The South African market is less than 1% of the world index. This means that a global portfolio should include global assets, and most South Africans are underweight when they look at the percentage of offshore exposure they have.
- Best innovation globally, not found in SA – US markets & tech.
Some of the most innovative businesses are listed in the US and Europe; think of names such as Amazon, Nvidia, ASML and Tesla, to name a few. They are not listed or dual-listed on the JSE; therefore, you won’t catch them here by fishing in local waters. Industries such as global tech, cybersecurity and artificial intelligence are also found in offshore markets. If you want exposure to these driving themes, you must look abroad.

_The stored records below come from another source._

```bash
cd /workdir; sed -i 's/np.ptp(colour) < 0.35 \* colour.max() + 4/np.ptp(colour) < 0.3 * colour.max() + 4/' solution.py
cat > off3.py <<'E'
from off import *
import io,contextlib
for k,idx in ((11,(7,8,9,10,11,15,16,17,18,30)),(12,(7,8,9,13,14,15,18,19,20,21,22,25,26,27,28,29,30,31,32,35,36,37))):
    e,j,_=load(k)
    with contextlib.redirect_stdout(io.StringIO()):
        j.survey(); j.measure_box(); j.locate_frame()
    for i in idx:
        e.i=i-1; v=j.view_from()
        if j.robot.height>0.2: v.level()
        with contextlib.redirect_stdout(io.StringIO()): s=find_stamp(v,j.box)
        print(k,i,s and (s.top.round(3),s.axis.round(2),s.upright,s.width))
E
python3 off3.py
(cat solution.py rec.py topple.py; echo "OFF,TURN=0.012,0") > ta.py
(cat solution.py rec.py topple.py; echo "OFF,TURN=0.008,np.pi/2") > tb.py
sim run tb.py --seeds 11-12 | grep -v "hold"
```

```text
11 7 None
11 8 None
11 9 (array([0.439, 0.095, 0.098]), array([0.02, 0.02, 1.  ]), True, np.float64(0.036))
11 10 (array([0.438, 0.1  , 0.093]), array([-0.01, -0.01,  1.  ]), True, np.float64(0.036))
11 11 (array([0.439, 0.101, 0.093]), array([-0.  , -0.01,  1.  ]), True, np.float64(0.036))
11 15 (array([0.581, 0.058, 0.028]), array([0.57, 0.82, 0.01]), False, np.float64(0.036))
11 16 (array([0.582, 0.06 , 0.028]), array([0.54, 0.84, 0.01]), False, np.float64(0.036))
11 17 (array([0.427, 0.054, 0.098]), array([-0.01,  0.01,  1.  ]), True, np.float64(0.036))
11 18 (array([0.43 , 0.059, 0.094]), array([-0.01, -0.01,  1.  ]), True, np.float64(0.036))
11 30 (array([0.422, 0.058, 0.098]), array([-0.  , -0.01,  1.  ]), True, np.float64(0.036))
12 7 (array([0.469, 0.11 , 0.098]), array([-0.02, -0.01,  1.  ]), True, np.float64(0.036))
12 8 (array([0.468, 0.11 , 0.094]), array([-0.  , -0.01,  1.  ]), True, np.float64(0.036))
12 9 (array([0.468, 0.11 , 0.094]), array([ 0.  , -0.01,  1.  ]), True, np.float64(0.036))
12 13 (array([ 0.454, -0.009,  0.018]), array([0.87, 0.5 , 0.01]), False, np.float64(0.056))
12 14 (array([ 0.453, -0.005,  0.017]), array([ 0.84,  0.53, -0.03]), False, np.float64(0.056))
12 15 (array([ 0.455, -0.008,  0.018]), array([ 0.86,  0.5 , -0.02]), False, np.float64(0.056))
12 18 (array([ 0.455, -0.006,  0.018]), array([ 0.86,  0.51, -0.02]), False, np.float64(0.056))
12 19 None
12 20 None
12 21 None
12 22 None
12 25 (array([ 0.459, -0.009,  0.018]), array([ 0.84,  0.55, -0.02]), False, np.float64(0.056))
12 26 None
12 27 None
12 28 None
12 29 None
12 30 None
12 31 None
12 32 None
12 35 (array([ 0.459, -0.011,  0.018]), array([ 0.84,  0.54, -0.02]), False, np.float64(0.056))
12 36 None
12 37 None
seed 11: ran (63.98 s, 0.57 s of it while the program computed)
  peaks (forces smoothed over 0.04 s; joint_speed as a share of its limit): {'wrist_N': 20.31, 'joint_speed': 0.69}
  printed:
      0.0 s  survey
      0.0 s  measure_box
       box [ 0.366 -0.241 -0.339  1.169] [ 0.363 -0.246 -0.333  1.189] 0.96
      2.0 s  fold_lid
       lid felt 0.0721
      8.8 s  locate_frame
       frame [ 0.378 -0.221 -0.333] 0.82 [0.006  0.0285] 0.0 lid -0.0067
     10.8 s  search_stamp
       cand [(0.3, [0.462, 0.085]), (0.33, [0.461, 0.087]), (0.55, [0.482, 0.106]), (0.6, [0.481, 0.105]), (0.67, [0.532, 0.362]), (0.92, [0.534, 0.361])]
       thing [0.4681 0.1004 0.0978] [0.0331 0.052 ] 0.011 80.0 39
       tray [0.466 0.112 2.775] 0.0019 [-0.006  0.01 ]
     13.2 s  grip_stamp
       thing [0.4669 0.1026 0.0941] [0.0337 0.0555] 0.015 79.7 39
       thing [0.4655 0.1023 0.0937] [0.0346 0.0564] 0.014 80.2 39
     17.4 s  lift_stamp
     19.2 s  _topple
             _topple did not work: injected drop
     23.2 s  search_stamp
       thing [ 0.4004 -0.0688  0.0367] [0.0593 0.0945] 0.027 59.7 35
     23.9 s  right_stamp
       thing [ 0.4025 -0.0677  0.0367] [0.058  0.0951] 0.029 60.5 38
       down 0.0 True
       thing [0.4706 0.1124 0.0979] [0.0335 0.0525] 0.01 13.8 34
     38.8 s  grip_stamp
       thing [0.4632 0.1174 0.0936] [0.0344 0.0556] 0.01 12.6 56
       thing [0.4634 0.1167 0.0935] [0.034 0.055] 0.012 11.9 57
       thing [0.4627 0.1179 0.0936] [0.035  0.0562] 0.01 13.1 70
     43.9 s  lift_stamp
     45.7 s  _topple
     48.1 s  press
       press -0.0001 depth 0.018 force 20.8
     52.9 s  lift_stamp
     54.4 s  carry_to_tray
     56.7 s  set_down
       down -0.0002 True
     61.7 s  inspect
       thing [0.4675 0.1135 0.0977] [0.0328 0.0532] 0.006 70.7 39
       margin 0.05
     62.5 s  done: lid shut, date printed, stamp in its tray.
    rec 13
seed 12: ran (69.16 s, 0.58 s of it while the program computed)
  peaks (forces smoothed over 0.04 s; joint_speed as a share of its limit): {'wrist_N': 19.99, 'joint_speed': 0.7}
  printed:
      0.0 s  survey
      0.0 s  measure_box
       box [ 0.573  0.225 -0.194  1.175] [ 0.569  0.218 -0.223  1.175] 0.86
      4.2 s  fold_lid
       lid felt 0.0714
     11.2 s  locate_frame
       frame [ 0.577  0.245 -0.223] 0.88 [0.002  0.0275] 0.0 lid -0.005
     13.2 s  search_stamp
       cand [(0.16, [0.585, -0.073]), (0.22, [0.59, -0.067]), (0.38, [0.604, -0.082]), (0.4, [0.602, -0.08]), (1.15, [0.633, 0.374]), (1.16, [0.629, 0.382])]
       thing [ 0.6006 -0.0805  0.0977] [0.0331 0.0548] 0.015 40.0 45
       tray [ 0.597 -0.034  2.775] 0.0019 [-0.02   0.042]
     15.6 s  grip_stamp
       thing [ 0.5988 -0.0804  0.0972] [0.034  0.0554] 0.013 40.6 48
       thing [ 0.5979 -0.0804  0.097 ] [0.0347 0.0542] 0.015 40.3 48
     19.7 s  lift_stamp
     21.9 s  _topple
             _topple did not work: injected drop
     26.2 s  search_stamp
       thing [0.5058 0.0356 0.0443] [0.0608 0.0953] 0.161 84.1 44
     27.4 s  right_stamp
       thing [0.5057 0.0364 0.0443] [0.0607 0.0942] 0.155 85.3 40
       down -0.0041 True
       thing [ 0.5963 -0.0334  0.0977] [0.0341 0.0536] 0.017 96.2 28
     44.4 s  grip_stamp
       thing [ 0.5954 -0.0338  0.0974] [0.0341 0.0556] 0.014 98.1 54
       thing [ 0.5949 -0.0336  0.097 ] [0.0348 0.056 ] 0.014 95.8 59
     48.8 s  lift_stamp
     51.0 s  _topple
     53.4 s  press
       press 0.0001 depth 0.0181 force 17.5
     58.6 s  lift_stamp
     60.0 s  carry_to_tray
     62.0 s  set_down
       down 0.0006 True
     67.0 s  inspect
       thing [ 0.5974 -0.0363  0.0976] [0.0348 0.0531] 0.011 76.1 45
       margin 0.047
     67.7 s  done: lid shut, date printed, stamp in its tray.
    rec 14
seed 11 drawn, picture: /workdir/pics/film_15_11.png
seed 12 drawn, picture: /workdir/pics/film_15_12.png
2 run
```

- Strongest balance sheets
Investing in well-established companies with strong and healthy balance sheets is a great way to build a robust portfolio. These companies have a diversified earnings base and make money worldwide, even if listed in the US, Europe or other territories. They access other markets such as India, Asia & Latin America. Names such as Visa, Mastercard, Microsoft, Estee Lauder and Nestle come to mind. These companies are global and can grow earnings steadily over time – they form the backbone of a global portfolio.
- Cheap markets offshore also exist – Europe, the UK
Some local commentators argue not to invest in offshore markets because they are expensive. Sure, there are global companies that are currently trading on expensive levels. On the other hand, we also find some stocks that trade cheaply for those that look in “less crowded” areas such as the UK, Europe, and Japan. By including assets from these jurisdictions, you also include other currencies such as the pound, euro, and yen – this is important should the US Dollar weaken during specific cycles.
- Uncorrelated markets exist – Japan.
Talking of Japan, it is one of those markets that blend well within a global portfolio. Historically, Japanese shares have a low correlation with the world index and US markets. This means that they can perform well when others don’t, and therefore increase the diversification in a portfolio.
- Diversification
This leads me to one of the most important elements called “the only free lunch in investing”. Diversification helps reduce the volatility in portfolios and reduce the specific risk attached to one investment, style, or jurisdiction. Investing in equity, offshore included, will come with volatility – but when an investor knows their portfolio is adequately diversified, it can help them hold on during the tough times when they come (and not sell at the worst time).
- Protecting against local factors
Additional benefits of including offshore exposure for local investors include:
- Most investors already have significant exposure to local assets; global exposure makes sense when you include the property’s value (a primary residence, farm or second property). When you invest in local property, you carry the risk of that specific municipality and how well it is run (or not).
- Protection against a failing state.
- Protection against weakening Rand (long-term trend)
- The uncorrelated link between exchange rate and equity markets.
When something on a global scale scares investors, they usually flee to US Dollar cash and sell all other currencies that seem risky – mostly all emerging markets. The rand is one of the most efficient and liquid emerging market currencies and usually “sells off” and weakens against the USD. This helps your global portfolio when measured in rands: theoretically, offshore share prices drop, but the rand weakens. This buffers offshore equity exposure.
Summary:
Selective stocks on the JSE can be in your portfolio; certain fund managers have shown over time that they can make money on local markets. However, offshore markets provide much more to investors and can add a lot of value for the right reasons.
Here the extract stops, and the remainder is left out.